Access to Treatment in Poor countries:
The True Face of Pascal Lamy

Act Up-Paris
May 27, 2002


Pascal Lamy, the European trade representative, who presented himself as the spearhead of the fight for access to medicines(1), is finally returning to the bosom of Big Pharma as shown by the proposals of the European Commission in the negotiations at the TRIPS Council.

Last November at Doha the Member States of the WTO instructed the TRIPS Council to find a solution before the end of 2002 making it possible for generic producing countries to export generics to countries which arenčt producing themselves. Now the proposals of the European Commission, which play down the importance of universally recognized public health needs, run counter to the spirit of the Doha declaration on "TRIPS and Public Health", and restrict the export of generics by all possible means:

  1. Through discrimination: For the European Commission, countries wishing to use generics would have to prove they are sufficiently poor, weak or incapable of producing generics on their own, that their needs are genuine or that the illness they are combating is sufficiently serious(cf www.actupp.org/article510.htlm -- in French only).

    According to Gaëlle Krikorian of Act Up-Paris: "not only is the procedure obscene, but the Commission simply denies the sovereignty of such countries and the fundamental rights of their people. It denies the fact that sick people in poor countries who suffer from illnesses or symptoms that are not deadly, but severely debilitating, such as arthritis, chronic depression or polio, have the same rights as people in rich countries to have access to health care or live without pain."

  2. Through constraint: The European Commission is trying to impose on producing as well as importing countries a whole array of restrictions and safeguards the only purpose of which is to limit the very production of generics.

    For Act Up-Paris, "such measures are absurd as well as unethical.
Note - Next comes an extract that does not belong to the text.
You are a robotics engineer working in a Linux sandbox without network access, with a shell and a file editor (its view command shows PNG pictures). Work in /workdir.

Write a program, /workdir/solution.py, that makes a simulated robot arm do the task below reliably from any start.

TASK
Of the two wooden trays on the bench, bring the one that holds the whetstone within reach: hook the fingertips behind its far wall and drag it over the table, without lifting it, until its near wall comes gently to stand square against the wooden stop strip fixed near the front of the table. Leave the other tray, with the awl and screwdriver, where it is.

It is up to rich countries, which already have the means at their disposal to regulate and control imports, to make sure they monitor imports at their own borders."

Besides, by requiring from countries wishing to import generics that they give innumerable guarantees and justify the legitimacy of their policy in many different ways, the European Commssion makes them the easy targets for the very same pressures and threats that have prevented them so far from issuing compulsory licences and obtaining generics.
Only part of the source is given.